Michael, enjoy the broom :rofl:

  1. I can acknowledge that the wireshark CLIENT HELLO is from the client/broker combination I am testing.
  2. I am using MQTTnet for C# 6.0 and have set the protocol to TLS1.2
  3. The client sends always the same list of cipher suites
  4. I have enabled TRACE level logging. No additional insights. Exception is javax.net.ssl.SSLHandshakeException: no cipher suites in common thrown at java.base/sun.security.ssl.Alert.createSSLException(Alert.java:131)
  5. The C# client can successfully connect plain SSL to the broker without error. I see the disconnect message after closing the client in the broker log: 2022-04-07 18:22:57,556 TRACE - Client UNKNOWN disconnected ungracefully.
  6. I have written a Java client using the HiveMQ client library 1.3.0. Connect without TLS works fine. Using TLS renders exactly the same error message. See the java code below.
  7. I have tried the Java client and broker on my personal Windows 11 machine to avoid machine configuration issues, e.g. firewall settings. Same result.
  8. I have also disabled my authentication extension. Same result.
  9. I have tried the HiveMQ MQTT CLI 4.5.1 using the following command mqtt> con -v -d --port 8883 --secure. Same result.
  10. tried 127.0.0.1 and localhost and . Same result.
  11. tried running the broker in docker. Same result.

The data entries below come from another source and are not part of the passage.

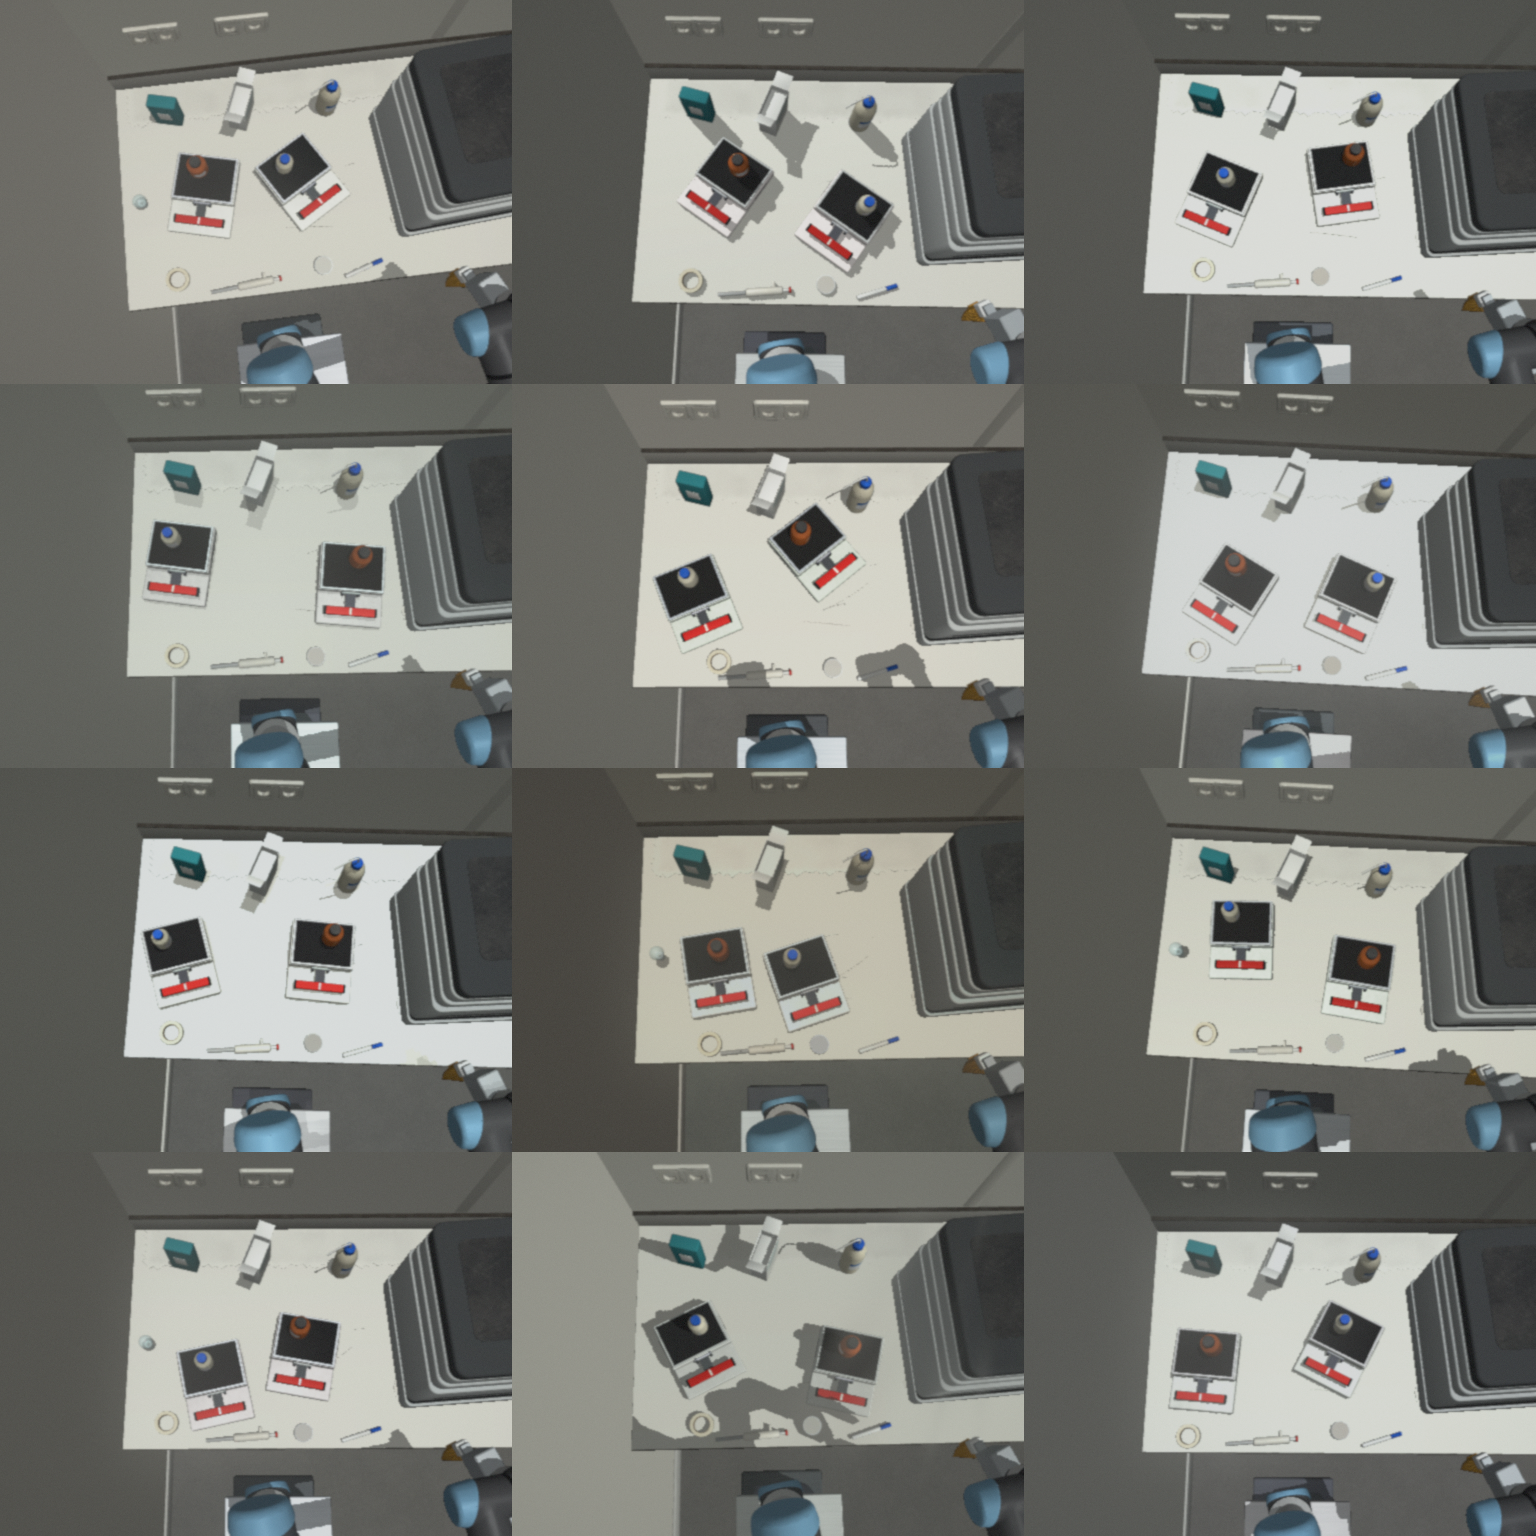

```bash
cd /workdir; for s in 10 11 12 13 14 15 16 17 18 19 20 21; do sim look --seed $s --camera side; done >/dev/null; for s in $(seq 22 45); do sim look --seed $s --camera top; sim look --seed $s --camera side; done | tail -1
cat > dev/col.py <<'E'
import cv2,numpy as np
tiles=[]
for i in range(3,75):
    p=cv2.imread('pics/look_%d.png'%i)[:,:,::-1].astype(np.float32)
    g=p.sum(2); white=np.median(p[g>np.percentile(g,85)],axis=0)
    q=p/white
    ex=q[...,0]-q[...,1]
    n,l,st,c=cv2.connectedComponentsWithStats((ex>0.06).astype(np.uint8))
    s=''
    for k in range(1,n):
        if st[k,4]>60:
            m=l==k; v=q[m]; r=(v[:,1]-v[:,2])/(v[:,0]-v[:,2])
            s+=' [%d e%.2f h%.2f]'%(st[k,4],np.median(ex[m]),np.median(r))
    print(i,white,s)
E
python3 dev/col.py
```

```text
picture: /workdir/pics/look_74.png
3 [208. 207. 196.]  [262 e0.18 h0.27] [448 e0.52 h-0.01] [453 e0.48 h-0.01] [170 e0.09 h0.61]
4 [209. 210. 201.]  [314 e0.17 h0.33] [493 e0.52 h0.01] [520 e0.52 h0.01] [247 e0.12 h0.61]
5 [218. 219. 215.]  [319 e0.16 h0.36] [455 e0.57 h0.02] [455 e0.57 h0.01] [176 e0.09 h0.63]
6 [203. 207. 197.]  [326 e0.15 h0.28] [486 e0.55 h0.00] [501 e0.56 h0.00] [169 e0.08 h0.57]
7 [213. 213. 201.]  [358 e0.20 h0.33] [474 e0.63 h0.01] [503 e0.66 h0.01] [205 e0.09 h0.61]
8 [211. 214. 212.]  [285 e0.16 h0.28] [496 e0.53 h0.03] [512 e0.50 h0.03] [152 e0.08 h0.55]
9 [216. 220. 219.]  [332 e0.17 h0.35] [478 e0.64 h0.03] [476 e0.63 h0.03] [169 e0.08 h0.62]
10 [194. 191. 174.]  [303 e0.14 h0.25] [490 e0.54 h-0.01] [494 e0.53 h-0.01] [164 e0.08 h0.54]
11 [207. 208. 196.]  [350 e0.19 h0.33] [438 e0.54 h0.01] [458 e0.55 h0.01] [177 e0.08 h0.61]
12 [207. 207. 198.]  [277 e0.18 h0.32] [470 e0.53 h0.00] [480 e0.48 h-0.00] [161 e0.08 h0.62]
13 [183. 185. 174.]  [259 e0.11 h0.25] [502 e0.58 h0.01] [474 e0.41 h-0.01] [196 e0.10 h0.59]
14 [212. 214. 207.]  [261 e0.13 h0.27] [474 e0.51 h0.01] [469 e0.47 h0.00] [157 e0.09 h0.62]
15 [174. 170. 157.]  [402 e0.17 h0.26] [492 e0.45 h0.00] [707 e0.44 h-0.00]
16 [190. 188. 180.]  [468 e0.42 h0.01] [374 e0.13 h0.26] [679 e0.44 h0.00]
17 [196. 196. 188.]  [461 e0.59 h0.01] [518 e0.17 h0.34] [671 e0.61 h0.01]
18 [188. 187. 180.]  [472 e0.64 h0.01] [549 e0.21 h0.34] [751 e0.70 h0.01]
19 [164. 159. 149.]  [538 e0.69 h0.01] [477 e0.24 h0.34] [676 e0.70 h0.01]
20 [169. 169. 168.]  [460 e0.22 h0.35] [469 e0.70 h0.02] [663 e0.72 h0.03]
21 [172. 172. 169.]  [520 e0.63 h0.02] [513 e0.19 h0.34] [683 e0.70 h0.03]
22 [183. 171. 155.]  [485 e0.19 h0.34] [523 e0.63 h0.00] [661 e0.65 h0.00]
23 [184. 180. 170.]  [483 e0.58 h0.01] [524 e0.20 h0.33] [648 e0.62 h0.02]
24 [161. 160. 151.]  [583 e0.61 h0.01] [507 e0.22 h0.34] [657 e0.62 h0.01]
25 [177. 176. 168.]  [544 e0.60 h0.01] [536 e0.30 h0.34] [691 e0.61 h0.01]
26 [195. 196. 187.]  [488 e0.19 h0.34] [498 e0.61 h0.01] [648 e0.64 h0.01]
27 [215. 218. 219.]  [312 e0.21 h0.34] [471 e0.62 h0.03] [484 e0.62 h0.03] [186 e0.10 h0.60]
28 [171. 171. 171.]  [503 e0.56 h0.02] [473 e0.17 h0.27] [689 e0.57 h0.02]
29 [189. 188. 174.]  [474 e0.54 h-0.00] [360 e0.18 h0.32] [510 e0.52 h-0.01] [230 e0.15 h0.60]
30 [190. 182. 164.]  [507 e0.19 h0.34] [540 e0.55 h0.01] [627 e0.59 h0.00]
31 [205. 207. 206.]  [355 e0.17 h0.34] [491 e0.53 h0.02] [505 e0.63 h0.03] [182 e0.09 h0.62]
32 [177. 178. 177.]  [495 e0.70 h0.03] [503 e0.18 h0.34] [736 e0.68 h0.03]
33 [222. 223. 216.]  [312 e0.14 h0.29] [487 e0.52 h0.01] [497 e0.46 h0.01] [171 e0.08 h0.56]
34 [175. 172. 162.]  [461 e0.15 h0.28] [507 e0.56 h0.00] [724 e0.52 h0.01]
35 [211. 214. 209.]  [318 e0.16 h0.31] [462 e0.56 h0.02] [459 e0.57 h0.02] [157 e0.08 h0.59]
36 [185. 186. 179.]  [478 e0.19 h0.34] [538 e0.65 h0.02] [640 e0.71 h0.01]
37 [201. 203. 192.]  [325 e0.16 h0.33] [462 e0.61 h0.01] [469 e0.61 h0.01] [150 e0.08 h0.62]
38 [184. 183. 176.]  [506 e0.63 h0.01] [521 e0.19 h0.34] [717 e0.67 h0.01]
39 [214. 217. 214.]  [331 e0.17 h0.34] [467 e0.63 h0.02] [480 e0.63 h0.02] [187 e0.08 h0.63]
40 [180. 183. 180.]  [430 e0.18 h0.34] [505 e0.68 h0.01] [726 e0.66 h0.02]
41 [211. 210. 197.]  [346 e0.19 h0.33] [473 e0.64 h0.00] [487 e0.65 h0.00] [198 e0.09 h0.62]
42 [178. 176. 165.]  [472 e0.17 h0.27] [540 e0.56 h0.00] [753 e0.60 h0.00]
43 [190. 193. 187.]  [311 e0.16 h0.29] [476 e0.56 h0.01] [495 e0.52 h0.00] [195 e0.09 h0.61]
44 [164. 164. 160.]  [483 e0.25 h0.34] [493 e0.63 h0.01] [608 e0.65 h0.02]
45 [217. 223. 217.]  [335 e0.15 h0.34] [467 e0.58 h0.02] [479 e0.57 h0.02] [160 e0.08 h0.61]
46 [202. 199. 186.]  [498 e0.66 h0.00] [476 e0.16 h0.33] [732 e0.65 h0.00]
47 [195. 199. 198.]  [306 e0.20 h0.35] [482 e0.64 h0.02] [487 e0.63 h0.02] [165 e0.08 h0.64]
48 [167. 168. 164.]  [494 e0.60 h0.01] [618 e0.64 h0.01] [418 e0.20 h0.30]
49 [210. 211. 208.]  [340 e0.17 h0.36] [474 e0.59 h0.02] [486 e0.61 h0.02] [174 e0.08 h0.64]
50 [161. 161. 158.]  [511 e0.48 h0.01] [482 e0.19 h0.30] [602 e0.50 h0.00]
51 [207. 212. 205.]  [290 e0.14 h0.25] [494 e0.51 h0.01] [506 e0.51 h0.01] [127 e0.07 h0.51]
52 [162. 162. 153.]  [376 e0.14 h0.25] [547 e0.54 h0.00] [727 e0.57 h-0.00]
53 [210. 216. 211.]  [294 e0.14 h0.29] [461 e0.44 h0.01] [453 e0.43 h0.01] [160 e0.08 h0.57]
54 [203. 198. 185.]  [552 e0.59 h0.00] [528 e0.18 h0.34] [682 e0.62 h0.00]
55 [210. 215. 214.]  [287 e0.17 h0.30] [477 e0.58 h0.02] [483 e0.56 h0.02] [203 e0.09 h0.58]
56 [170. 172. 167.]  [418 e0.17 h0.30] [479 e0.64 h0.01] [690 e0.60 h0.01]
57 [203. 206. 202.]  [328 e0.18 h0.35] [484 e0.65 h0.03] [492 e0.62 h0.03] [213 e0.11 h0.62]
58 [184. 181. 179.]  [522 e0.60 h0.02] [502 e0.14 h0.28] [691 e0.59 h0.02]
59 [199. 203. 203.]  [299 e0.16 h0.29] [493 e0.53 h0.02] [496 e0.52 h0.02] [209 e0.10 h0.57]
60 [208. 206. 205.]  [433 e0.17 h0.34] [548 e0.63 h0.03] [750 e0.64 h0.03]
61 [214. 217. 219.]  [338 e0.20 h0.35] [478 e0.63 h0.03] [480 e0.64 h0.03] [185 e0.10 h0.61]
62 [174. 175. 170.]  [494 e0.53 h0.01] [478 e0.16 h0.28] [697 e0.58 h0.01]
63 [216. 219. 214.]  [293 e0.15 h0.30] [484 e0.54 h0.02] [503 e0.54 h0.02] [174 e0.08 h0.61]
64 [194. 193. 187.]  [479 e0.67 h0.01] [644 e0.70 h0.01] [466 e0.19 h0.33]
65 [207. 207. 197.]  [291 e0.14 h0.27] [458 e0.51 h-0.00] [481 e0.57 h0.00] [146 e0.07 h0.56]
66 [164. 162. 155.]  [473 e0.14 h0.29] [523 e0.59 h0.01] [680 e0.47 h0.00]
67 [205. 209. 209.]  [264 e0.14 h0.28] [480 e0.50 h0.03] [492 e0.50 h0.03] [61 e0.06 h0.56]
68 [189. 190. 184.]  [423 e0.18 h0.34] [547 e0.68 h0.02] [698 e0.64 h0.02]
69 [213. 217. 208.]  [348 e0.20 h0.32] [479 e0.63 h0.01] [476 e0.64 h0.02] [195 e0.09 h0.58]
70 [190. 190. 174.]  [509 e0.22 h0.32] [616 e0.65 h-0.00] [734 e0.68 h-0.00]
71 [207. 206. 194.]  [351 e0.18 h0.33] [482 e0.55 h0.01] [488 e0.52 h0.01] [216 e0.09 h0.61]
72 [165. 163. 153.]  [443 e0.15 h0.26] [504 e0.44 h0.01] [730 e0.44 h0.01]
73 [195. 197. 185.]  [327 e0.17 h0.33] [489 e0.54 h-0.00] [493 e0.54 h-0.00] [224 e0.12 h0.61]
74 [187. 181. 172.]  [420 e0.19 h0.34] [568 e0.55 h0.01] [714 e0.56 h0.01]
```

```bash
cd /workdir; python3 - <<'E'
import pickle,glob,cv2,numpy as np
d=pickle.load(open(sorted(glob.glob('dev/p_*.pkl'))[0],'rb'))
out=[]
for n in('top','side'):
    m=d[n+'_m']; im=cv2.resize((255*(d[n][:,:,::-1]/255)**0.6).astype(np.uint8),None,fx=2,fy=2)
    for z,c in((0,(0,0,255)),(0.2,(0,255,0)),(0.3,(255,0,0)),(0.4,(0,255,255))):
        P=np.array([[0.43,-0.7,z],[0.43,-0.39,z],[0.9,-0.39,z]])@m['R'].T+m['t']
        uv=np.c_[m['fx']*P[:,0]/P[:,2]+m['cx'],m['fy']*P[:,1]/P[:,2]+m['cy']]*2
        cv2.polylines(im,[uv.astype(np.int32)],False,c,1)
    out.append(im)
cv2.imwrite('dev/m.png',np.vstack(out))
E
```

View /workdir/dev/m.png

I have no more ideas. Call it a day now.

Thanks a lot for your hand-holding
Matthias

This is my Java client code mentioned above.

package de.mattneug;

import com.hivemq.client.mqtt.MqttClient;
import com.hivemq.client.mqtt.MqttClientSslConfig;
import com.hivemq.client.mqtt.mqtt3.Mqtt3AsyncClient;

import java.util.UUID;

public class Main {

    public static void main(String[] args) {
        System.out.println("starting...");

        Mqtt3AsyncClient client = MqttClient.builder()
                .useMqttVersion3()
                .identifier(UUID.randomUUID().toString())
                .serverHost("...")
                .serverPort(8883)
                .sslWithDefaultConfig()
                .buildAsync();

        client.connect()
                .whenComplete((connAck, throwable) -> {
                    if(throwable != null) {
                        System.out.println("failed: ");
                        System.out.println(throwable);
                    } else {
                        System.out.println("connected");
                    }
                });
    }
}

Michael, this is solved now :slight_smile:
The problem was that the server certificate was configured wrong. The error message no cipher suites in common is misleading here.

Thanks again for your support.
Matthias

1 Like

Glad to hear, eating a broom avoided :fireworks:

Yes that message is misleading, as are those TLS messages most of the time (sadly).